Pharmacological Skp2 inactivation could restrain cancer progression in various cancer models including prostate cancer (32). Given that Skp2 is involved in the development of paclitaxel resistance in PCa cells, it would be interesting to test whether Skp2 inhibitors could be applied for combination treatment of paclitaxel-resistant prostate cancer. Using high-throughput screening or in silico approaches, two small molecule inhibitors SKPin C1 or compound #25 targeting Skp2 mediated p27 ubiquitination have been developed (32). In this study, we observed that SKPin C1 or compound #25, like Skp2 knockdown, enhances sensitivity of paclitaxel-resistant prostate cacner cells to paclitaxel and impairs p27 degradation. Recently, it has been shown that both Skp2 knockdown and compound #25 suppresses cancer stem cell populations and self-renewal ability (32). Cancer stem cells are known to develop resistance to chemotherapy and considered as one major cause of treatment failure (33). Targeting Skp2 by SKPin C1 or compound #25 and combined with paclitaxel could be a novel approach for achieving more effective treatment outcome of PCa patients.

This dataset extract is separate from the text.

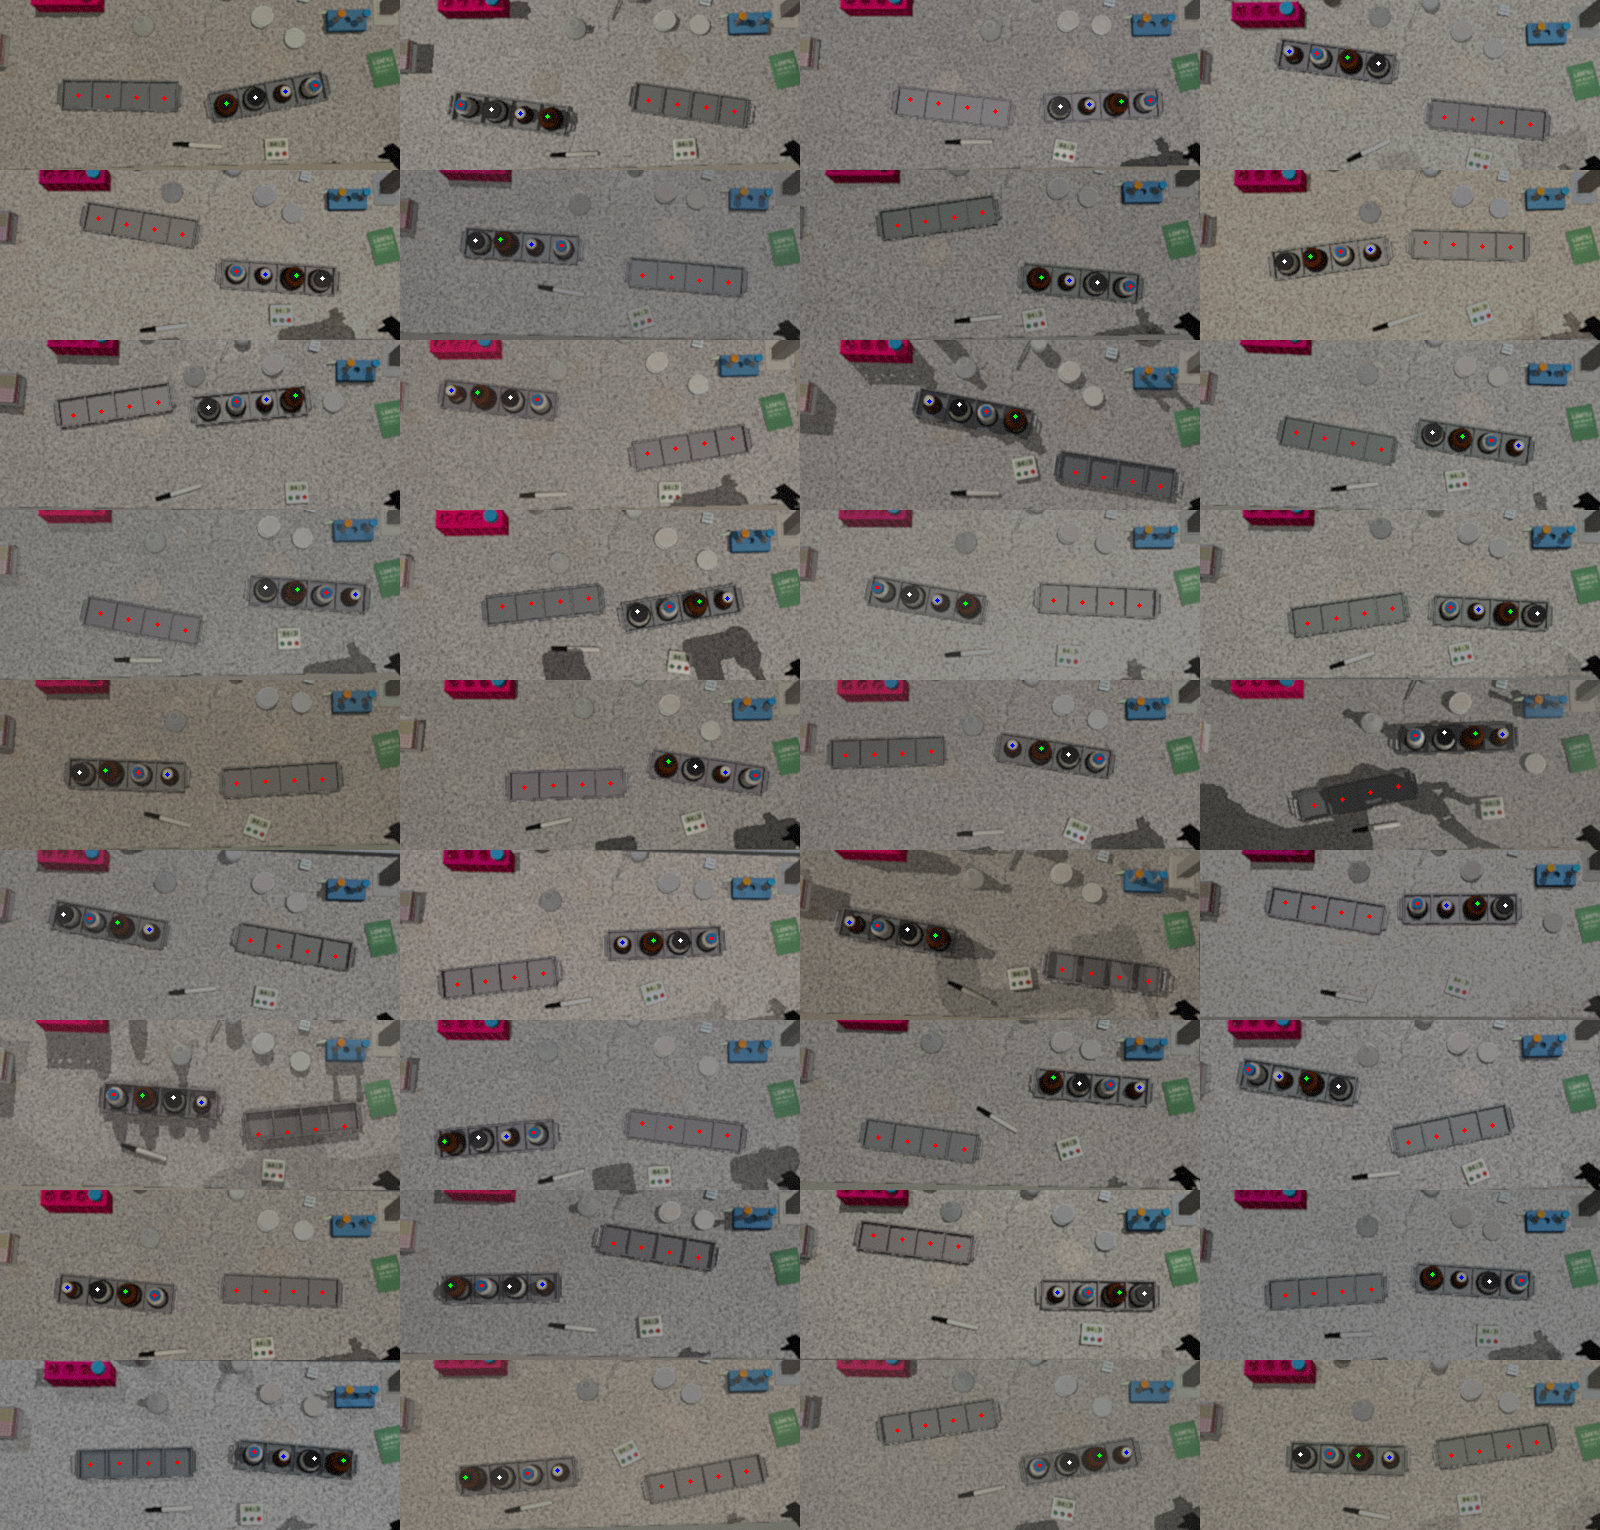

In conclusion, we showed that Skp2 was upregulated in paclitaxel-resistant PCa cells. Skp2 inhibition enhanced paclitaxel-resistant DU145-TxR as well as PC-3-TxR cells to paclitaxel sensitivity and reversed the protein expression level of p27. Our results strongly suggests that inactivation of Skp2 could be a promising systemic therapy strategy for restoring sensitivity to paclitaxel. Thus, Skp2 may be a potential molecular target for the treatment of advanced prostate cancers with acquired resistance to paclitaxel.